The NINA-B40x series from u-blox, such as the NINA-B406-00B, include an internal PCB trace antenna integrated into the 10 x 15 x 2.2 mm module PCB (Figure 6). NINA-B406 modules can deliver up to +8 dBm of output power. In addition to support for Bluetooth 5.1 modes, including AoA and AoD, these modules support 802.15.4 (Thread and Zigbee) and Nordic proprietary 2.4 GHz protocols, enabling designers to standardize on a single module for a wide range of IoT device designs.
To speed time to market, designers can use the XPLR-AOA-1 explorer kit from u-blox that allows experimentation with the Bluetooth 5.1 direction-finding feature and support for AoA and AoD functions. This explorer kit includes a tag and an antenna board with a NINA-B411 Bluetooth LE module (Figure 7). The tag is built around a NINA-B406 Bluetooth module and includes software to send out Bluetooth 5.1 advertisement messages. The antenna board is designed to receive the messages and apply an angle calculation algorithm to determine the direction of the tag. The angles are calculated in two dimensions using the array of antennas on the board.
The flexibility of the XPLR-AOA-1 kit enables designers to explore a variety of applications, such as:
- Detecting if an object is approaching a door
- Enabling a camera to follow an asset moving in a room
- Tracking goods passing through a gate or past a specific position
- Avoiding collisions between robots or automated guided vehicles
In addition, a more complex positioning system can be created using several XPLR-AOA-1 kits and triangulating the directions from three or more antenna boards.

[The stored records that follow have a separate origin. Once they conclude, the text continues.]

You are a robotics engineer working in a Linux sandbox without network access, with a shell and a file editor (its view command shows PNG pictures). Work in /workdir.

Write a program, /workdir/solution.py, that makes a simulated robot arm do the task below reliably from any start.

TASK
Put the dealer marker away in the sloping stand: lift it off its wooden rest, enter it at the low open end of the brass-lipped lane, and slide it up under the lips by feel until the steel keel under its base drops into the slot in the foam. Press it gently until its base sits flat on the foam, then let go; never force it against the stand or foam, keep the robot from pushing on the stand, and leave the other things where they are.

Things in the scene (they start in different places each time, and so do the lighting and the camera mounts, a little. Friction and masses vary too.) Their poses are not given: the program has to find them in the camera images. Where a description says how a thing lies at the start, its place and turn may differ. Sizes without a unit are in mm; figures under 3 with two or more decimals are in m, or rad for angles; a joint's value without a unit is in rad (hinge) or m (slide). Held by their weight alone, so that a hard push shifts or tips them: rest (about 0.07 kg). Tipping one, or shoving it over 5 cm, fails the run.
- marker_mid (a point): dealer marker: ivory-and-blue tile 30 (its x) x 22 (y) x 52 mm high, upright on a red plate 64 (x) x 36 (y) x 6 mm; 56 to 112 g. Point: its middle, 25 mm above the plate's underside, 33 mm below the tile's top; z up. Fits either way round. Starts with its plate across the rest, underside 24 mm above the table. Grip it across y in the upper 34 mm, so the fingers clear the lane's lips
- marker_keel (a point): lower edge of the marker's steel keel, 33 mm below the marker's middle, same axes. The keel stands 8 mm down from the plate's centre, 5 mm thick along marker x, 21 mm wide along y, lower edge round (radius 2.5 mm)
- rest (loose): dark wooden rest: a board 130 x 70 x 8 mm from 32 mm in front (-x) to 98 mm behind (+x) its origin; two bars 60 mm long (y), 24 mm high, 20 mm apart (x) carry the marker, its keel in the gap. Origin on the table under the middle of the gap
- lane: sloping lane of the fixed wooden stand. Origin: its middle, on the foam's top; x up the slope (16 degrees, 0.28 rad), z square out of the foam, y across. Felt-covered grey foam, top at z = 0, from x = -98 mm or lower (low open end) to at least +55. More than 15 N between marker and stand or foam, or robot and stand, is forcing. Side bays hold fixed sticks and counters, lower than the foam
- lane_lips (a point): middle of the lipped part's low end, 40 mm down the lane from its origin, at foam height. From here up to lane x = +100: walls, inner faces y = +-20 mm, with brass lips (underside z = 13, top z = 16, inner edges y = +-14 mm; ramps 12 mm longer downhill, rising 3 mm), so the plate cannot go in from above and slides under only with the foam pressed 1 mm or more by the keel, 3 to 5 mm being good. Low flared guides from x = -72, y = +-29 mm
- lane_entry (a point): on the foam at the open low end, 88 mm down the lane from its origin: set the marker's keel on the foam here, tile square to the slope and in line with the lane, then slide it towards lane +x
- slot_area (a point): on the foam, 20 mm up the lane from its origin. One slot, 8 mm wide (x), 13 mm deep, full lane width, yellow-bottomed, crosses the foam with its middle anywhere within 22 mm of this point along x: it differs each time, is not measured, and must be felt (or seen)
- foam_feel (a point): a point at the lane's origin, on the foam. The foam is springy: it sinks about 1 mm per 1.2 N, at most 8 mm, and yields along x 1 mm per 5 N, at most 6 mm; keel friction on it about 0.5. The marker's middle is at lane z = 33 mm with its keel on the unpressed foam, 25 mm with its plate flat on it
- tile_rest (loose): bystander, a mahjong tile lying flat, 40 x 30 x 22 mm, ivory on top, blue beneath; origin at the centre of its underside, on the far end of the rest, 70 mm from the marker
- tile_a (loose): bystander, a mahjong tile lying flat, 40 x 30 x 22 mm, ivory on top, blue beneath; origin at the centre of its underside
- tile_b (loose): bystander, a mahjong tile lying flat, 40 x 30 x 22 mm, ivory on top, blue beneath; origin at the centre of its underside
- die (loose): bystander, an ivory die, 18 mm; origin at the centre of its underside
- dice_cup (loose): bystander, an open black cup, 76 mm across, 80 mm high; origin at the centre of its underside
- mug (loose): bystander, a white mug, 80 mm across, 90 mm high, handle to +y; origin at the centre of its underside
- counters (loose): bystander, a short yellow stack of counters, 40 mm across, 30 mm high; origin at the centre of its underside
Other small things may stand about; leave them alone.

Bluetooth AoA and AoD can provide accurate and cost-effective RTLS implementations for Industry 4.0. Designers who can select from SoCs and modules that include the software needed to quickly implement the complex software required to deploy Bluetooth AoA and AoD. These SoCs and modules are optimized for low power consumption to support battery-powered location tags and are designed to operate in harsh industrial environments.